WSJS-TV: Early years
The Piedmont Publishing Company, publisher of the Winston-Salem Journal and Twin City Sentinel newspapers and owner of radio station WSJS, filed in May 1949 for channel 6, then assigned to Winston-Salem.[1][2] The other application for channel 6 came from the actress Mary Pickford, who filed concurrently for stations at Winston-Salem and Durham. These applications were left to wait for the Federal Communications Commission to end its then-prevailing freeze on new television station grants.[3][4] When the FCC changed its allocations ahead of lifting the freeze in April 1952, it instead gave Winston-Salem channel 12. Piedmont Publishing petitioned the FCC to restore channel 6, to no avail.[5][6] The end of the freeze brought a third applicant into the channel 12 fight: Winston-Salem radio station WTOB, which filed in June but had been planning a television station since 1947.[7] WTOB opted at the start of 1953 to switch its application from channel 12 to UHF channel 26.[8]
On May 26, 1953, Piedmont Publishing and Pickford agreed to combine their applications, with Pickford receiving a one-third stake in the Triangle Broadcasting Corporation, the proposed licensee of channel 12.[9] The move appeared to speed up the arrival of channel 12 until the owner of WAAA, Community Broadcasting, tendered its own application days later.[10] Recognizing that this application would stall the availability of television in Winston-Salem, Community president F. Roger Page Jr. withdrew his company's application, and the FCC awarded a permit for WSJS-TV on July 9, 1953. The new station was announced to broadcast from the WSJS-FM site east of Winston-Salem.[11] WSJS-TV began broadcasting on September 30, 1953, airing the 1953 World Series and NBC network programming. It was the second TV station to go on the air in Winston-Salem in four days, with WTOB-TV starting service on September 26 and airing ABC and DuMont programs.[12] In 1955, the station relocated its transmitter facility to Sauratown Mountain in Stokes County and increased its
The station went through many staff in its early days as television was a new industry in itself. Local programs such as The Johnny Comas Show and the news attracted audiences; staff moved back and forth between radio and television. The cramped quarters prompted the lobby to become storage for appliances shown in commercials, and the air conditioning system could not compensate for the hot studio lights.[17] Johnny Beckman, who later was a meteorologist for several stations in Atlanta, joined the WSJS-TV staff in 1954 and recalled working in its early years:[18]
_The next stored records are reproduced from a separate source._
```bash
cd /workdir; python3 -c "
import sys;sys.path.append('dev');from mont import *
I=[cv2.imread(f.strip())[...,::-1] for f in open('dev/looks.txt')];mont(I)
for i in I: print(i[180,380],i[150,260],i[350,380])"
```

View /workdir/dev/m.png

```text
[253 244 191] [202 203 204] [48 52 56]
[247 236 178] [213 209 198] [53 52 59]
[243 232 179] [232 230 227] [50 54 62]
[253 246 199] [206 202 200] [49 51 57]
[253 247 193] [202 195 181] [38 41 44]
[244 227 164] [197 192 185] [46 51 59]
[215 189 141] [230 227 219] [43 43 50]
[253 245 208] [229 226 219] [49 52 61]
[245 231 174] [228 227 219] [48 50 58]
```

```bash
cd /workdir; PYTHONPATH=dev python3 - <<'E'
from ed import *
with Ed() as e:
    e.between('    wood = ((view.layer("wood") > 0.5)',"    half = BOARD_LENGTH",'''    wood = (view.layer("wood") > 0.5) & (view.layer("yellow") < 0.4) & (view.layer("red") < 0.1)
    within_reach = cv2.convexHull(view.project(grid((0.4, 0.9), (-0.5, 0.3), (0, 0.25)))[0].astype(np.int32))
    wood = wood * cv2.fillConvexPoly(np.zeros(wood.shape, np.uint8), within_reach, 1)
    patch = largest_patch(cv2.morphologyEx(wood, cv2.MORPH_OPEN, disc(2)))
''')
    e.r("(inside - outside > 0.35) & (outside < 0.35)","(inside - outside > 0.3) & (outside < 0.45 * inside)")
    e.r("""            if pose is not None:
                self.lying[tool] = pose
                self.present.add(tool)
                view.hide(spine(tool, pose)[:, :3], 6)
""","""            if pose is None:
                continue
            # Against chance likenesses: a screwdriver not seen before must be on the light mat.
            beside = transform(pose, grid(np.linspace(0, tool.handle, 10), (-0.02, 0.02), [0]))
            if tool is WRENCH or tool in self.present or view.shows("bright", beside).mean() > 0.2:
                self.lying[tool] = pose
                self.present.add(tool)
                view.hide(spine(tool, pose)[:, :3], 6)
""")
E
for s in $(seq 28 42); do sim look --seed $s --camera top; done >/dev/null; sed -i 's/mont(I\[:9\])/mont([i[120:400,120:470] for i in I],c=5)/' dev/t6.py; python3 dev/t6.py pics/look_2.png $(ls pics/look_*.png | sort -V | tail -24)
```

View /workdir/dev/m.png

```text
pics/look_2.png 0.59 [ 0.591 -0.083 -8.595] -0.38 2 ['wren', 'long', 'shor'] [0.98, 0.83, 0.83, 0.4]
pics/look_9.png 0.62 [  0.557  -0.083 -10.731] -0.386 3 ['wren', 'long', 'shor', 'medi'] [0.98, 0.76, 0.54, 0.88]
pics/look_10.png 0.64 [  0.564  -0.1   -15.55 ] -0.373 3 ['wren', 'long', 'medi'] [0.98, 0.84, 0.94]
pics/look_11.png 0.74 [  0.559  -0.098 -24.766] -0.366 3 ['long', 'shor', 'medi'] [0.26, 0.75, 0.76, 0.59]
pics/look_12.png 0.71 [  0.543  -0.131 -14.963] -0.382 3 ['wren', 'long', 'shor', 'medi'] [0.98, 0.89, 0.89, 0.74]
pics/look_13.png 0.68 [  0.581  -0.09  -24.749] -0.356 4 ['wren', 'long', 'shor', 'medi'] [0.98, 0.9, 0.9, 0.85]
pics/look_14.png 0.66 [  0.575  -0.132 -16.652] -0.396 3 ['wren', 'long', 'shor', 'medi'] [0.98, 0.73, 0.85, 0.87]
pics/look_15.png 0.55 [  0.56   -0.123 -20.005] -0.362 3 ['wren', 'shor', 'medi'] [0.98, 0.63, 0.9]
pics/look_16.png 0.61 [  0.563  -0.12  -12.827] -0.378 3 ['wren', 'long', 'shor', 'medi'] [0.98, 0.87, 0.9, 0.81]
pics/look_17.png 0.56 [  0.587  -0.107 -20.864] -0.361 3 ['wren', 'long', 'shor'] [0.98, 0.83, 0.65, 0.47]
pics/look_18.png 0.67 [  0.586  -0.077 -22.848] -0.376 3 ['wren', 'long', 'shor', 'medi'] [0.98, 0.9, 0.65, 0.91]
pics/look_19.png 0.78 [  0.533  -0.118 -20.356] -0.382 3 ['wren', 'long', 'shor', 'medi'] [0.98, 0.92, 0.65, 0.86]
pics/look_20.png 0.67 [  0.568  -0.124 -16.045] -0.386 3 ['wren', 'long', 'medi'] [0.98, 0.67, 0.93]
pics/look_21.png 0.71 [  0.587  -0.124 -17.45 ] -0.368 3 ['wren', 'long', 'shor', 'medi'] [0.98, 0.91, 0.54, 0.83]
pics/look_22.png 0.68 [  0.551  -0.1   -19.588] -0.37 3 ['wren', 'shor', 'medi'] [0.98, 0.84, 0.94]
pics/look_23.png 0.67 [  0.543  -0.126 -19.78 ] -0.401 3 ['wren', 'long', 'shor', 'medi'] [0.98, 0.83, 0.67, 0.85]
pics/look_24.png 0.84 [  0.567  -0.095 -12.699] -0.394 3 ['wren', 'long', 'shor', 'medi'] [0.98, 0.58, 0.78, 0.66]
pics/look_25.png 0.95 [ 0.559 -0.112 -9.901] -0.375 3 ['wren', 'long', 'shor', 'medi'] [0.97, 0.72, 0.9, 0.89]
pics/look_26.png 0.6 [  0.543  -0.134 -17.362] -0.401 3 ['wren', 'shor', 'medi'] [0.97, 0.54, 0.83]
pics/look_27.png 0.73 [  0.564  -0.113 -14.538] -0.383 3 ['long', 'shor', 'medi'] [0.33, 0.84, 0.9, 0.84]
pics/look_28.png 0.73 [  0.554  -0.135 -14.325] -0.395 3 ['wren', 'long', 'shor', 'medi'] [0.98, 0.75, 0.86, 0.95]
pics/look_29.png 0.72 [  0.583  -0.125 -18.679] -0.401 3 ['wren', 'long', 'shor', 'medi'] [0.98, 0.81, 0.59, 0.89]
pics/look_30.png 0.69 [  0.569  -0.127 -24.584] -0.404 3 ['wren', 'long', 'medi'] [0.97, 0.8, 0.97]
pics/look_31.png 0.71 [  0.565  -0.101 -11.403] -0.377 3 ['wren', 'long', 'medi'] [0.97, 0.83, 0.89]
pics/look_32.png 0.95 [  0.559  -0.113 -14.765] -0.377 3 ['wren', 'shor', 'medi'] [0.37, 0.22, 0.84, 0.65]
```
"There were three of us, and we all did multiple jobs—the weather, commercials, a teenage dance party. We were all scrambling around trying to make a living. Broadcasting was not high-paying then. The pay has certainly improved, but it was a more enjoyable career than it has become now."
Piedmont Publishing held an option to buy out Pickford's stake in WSJS-TV and exercised it in 1956. However, in April 1958, Piedmont Publishing sued Pickford in Los Angeles County Superior Court in California, alleging that Pickford and her husband Charles "Buddy" Rogers had turned down the $126,812 in checks sent to them—on an initial investment of $50,000—as not enough money.[19] The case went to trial in March 1959; lawyers for Pickford and Rogers stated that their clients valued their stake in the station at $1 million.[20] Pickford claimed that she was made to believe that Piedmont would never exercise the option.[21] After 11 weeks, the judge ordered Pickford and Rogers to sell their stock for $133,243, a price just above what Piedmont had paid for it.[22] Pickford petitioned for this amount to be increased but lost.[23] The matter was settled in 1966, when Pickford and Rogers sold their stake back to Piedmont Publishing for an undisclosed price.[24]
In January 1963, Piedmont Publishing purchased a parcel of land on Coliseum Drive for future expansion use by the WSJS stations.[25] Construction began on a 33408 ft2 studio facility in May 1965. The new building offered two television studios, up from one, as well as an internal courtyard capable of being used as a studio.[26] WSJS-TV began operating from the new building, known as Broadcast House, in November 1966.[27] Though WSJS-TV had broadcast network color programs since 1954, the new equipment at Broadcast House included color studio cameras, allowing local news and other programs to be presented in color.[28] The newspapers were spun off to separate ownership in 1969 when they merged with Richmond Newspapers Inc. to form Media General.[29]